As I mentioned in the comments, one way of doing this is to allocate native memory for the float array:

Memory buffer = new Memory(count * Native.getNativeSize(Float.TYPE));

Then assuming you have float[] buf defined you can copy this into the native memory using

buffer.write(0L, buf, 0, count);

You can then just use buffer as the priorities field of your QueueInfo instance.

2 - already have QueueInfo[] (part 2)

Now to the question, you can't just set the pointer to the first element unless you know you have a contiguous C-side array. Your choices are using Structure::toArray to allocate the memory (and then populating each element) or separately creating an array of (contiguous) pointers and copying over the Pointer value from your separately allocated structures. For the toArray variant, you don't need a pointer constructor if you directly set the values in the generated array, but the pointer constructor can make copying (from one native memory block to the other) easier.

Summary

Option 1: instantiate separate QueueInfo structures using the Pointer.write() method for the float array.

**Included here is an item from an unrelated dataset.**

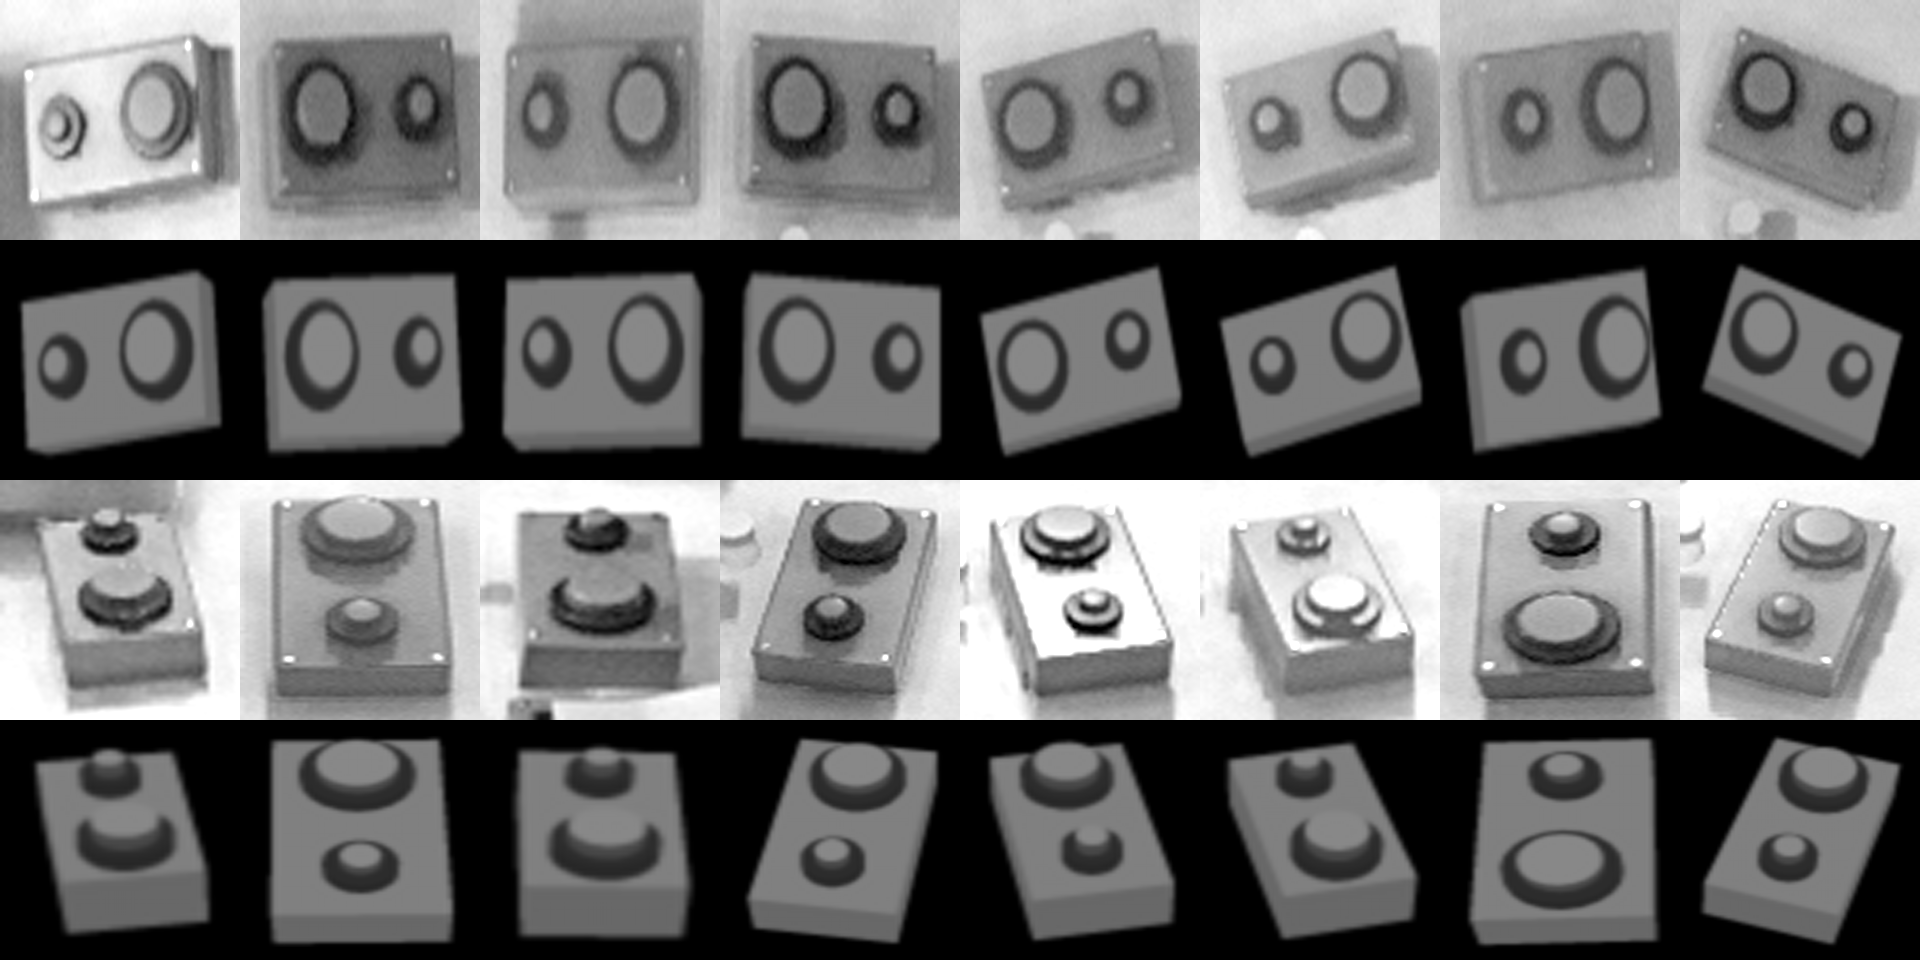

It might be helpful to create a constructor which takes the float[] as an argument and sets the count and allocates and sets priorities variable as described above. Then, create an array of Pointer s for the CreateInfo structure and copy over each element's reference pointer.

Option 2: create an array of structures using Structure::toArray to allocate the native memory; then iterate over this structure and directly create the QueueInfo structures at the appropriate index.